4. The Convention shall apply also to any identical or substantially similar taxes which are imposed after the date of signature of the Convention in addition to, or in place of, the existing taxes. The competent authorities of the Contracting States shall notify each other of any significant changes which have been made in their respective taxation laws.

ARTICLE 3

General Definitions

1. For the purposes of this Convention, unless the context otherwise requires:

(a) the terms “a Contracting State” and “the other Contracting State” mean, as the context requires, Canada or Algeria;

(b) the term “Canada”, used in a geographical sense, means the territory of Canada, including

(i) any area beyond the territorial sea of Canada which, in accordance with international law and the laws of Canada, is an area within which Canada may exercise rights with respect to the seabed and subsoil and their natural resources, and

(ii) the sea and airspace above every area referred to in clause (i) in respect of any activity carried on in connection with the exploration for or the exploitation of the natural resources referred to therein;

(c) the term “Algeria” means the People’s Democratic Republic of Algeria and, used in a geographical sense, the term means the territory of the People’s Democratic Republic of Algeria including the territorial sea and any area beyond the territorial sea, the areas over which the People’s Democratic Republic of Algeria, in accordance with international law and the laws of Algeria, exercises its jurisdiction or sovereign rights with respect to the exploration and exploitation of natural resources of the seabed and subsoil and the overlying water;

(d) the term “person” includes an individual, a company and any other body of persons;

(e) the term “company” means any body corporate or any entity which is treated as a body corporate for tax purposes;

(f) the terms “enterprise of a Contracting State” and “enterprise of the other Contracting State” mean respectively an enterprise carried on by a resident of a Contracting State and an enterprise carried on by a resident of the other Contracting State;

(g) the term “international traffic” means any transport of a ship or aircraft operated by an enterprise which has its place of effective management in a Contracting State, except where the ship or aircraft is operated solely between places in the other Contracting State;

(h) the term “competent authority” means:

(i) in the case of Canada, the Minister of National Revenue or the Minister’s authorized representative;

(ii) in the case of Algeria, the Minister in charge of Finance or the Minister’s authorized representative;

(i) the term “tax” means Canadian tax or Algerian tax, as the context requires;

(j) the term “national” means:

(i) any individual possessing the nationality of a Contracting State;

(ii) any legal person, partnership or association deriving its status as such from the laws in force in a Contracting State.
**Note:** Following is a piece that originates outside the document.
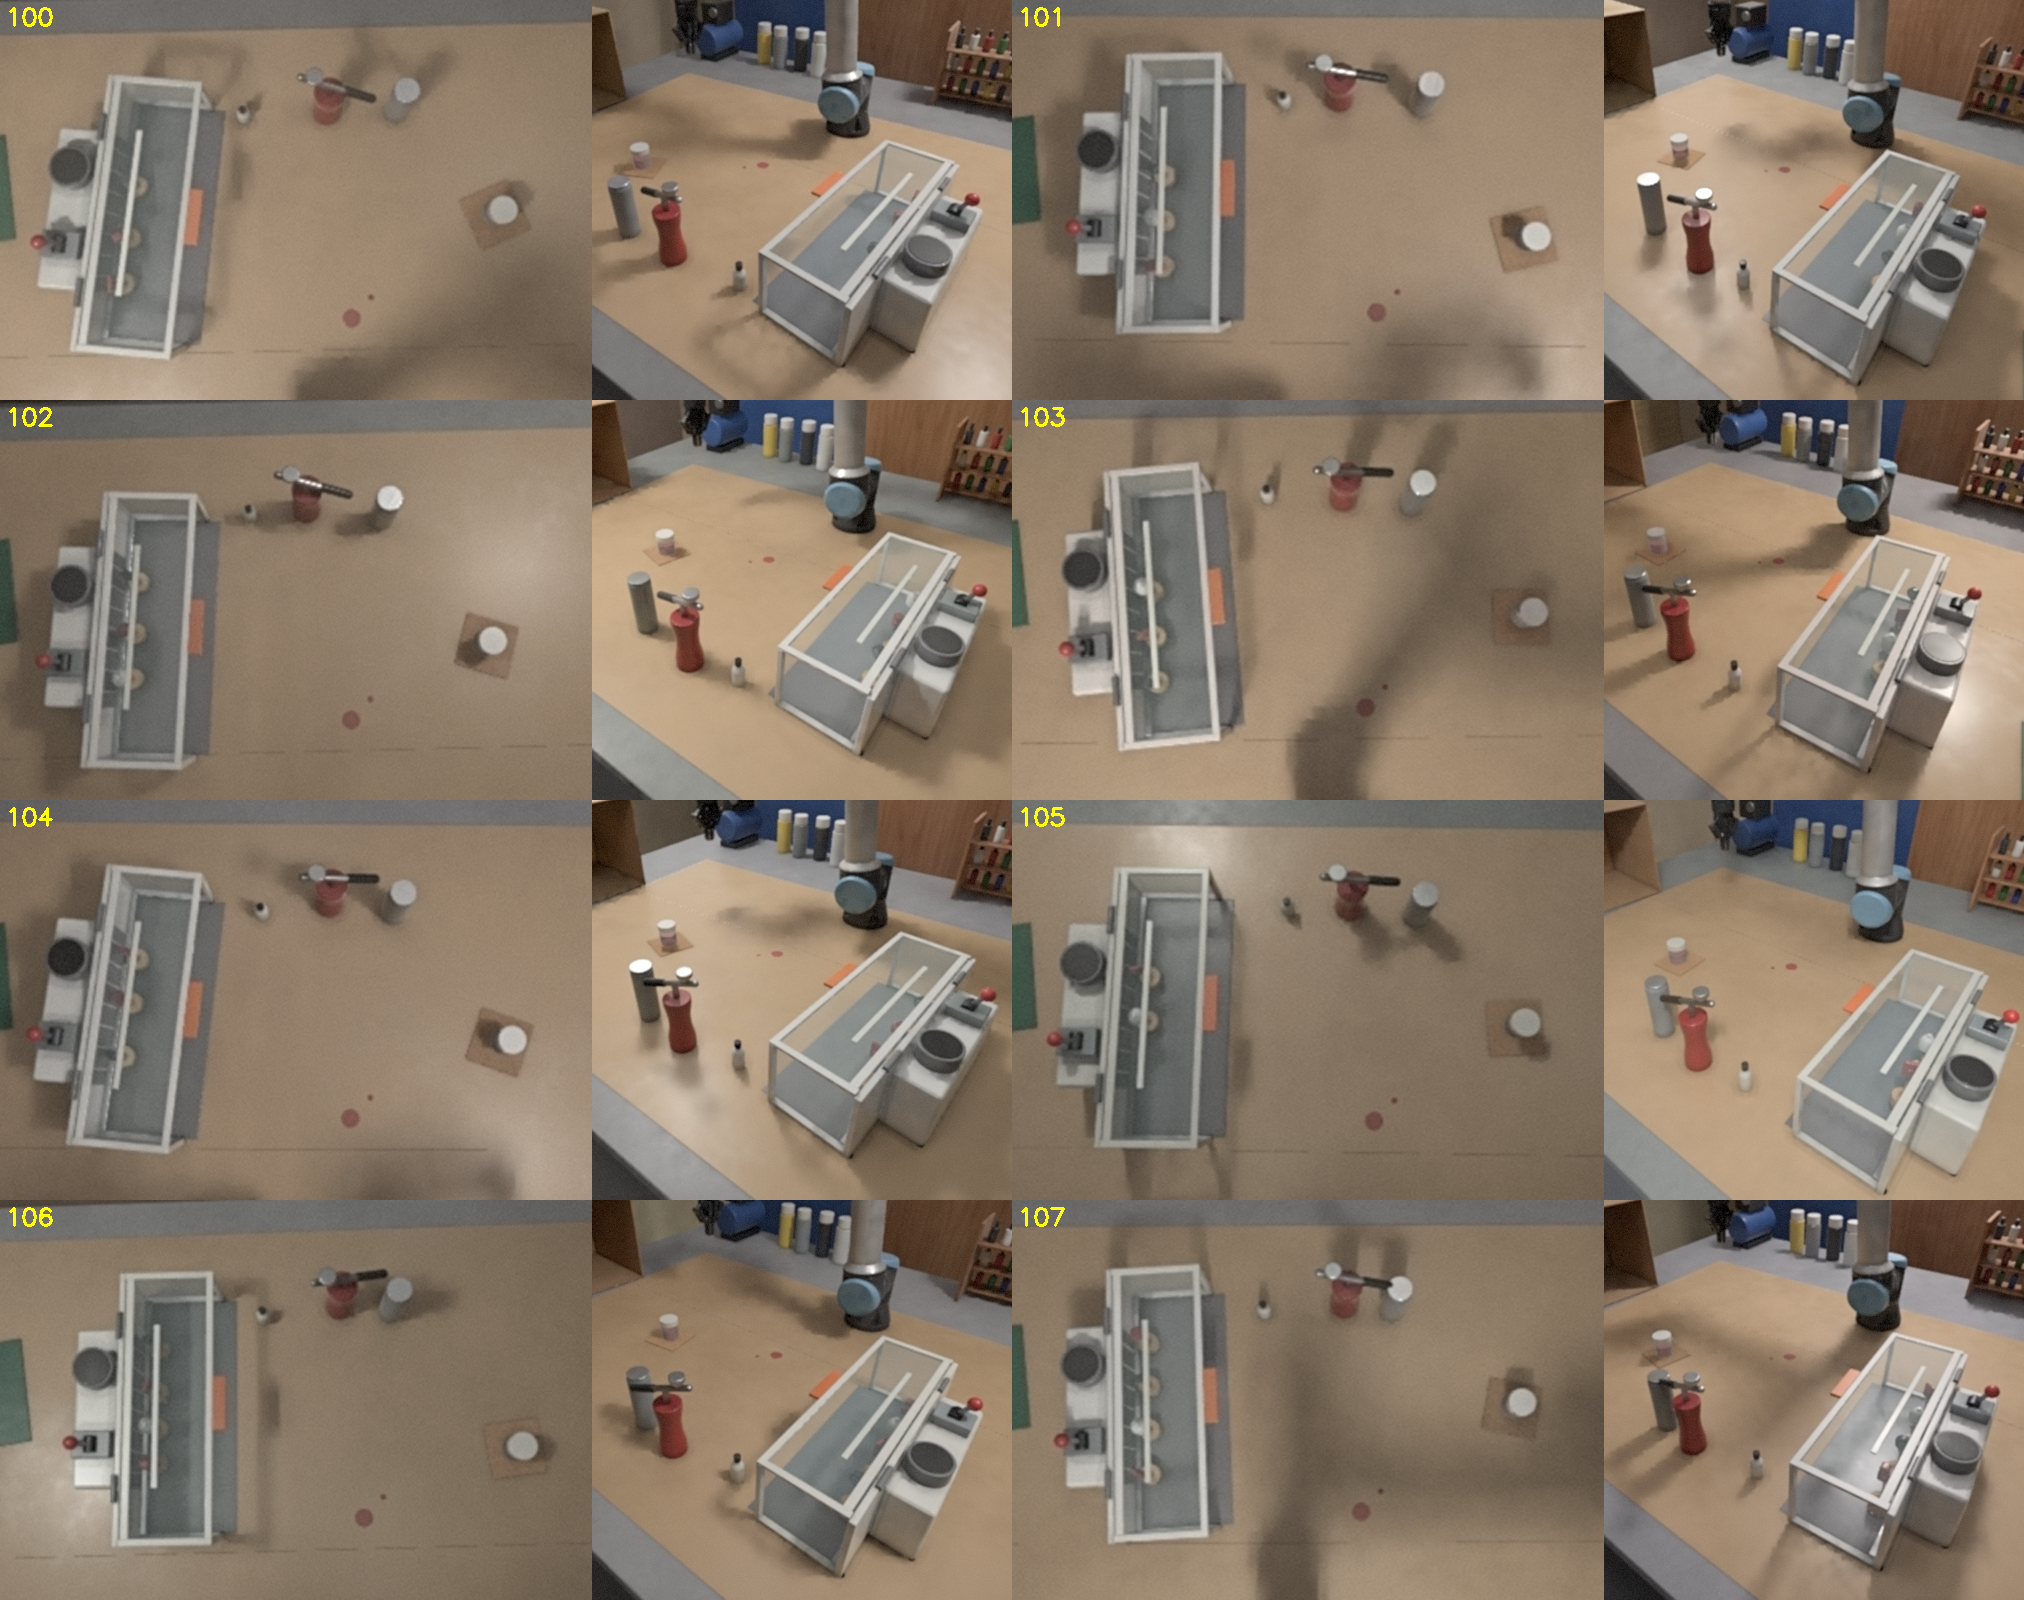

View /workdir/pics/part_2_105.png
2. As regards the application of the Convention by a Contracting State, any term not defined therein shall, unless the context otherwise requires, have the meaning that it has under the law of that State for the purposes of the taxes to which the Convention applies.

ARTICLE 4

Resident

1. For the purposes of this Convention, the term “resident of a Contracting State” means any person who, under the laws of that State, is liable to tax therein by reason of the person’s domicile, residence, place of management or any other criterion of a similar nature.

2. Where by reason of the provisions of paragraph 1 an individual is a resident of both Contracting States, then the individual’s status shall be determined as follows:

(a) the individual shall be deemed to be a resident only of the State in which the individual has a permanent home available and if the individual has a permanent home available in both Contracting States, the individual shall be deemed to be a resident only of the Contracting State with which the individual’s personal and economic relations are closer (centre of vital interests);

(b) if the Contracting State in which the individual’s centre of vital interests cannot be determined, or if there is not a permanent home available to the individual in either Contracting State, the individual shall be deemed to be a resident only of the Contracting State in which the individual has an habitual abode;

(c) if the individual has an habitual abode in both Contracting States or in neither of them, the individual shall be deemed to be a resident only of the Contracting State of which the individual is a national;

(d) if the Contracting State of which the individual is a resident can not be determined under the preceding criteria, the competent authorities of the Contracting States shall settle the question by mutual agreement.

3. Where by reason of the provisions of paragraph 1 a person other than an individual is a resident of both Contracting States, the competent authorities of the Contracting States shall by mutual agreement endeavour to settle the question and to determine the mode of application of the Convention to such person. In the absence of such agreement, the person shall be deemed not to be a resident of either Contracting States for the purpose of obtaining benefits provided under the Convention.

ARTICLE 5

Permanent Establishment

1. For the purposes of this Convention, the term “permanent establishment” means a fixed place of business through which the business of an enterprise is wholly or partly carried on.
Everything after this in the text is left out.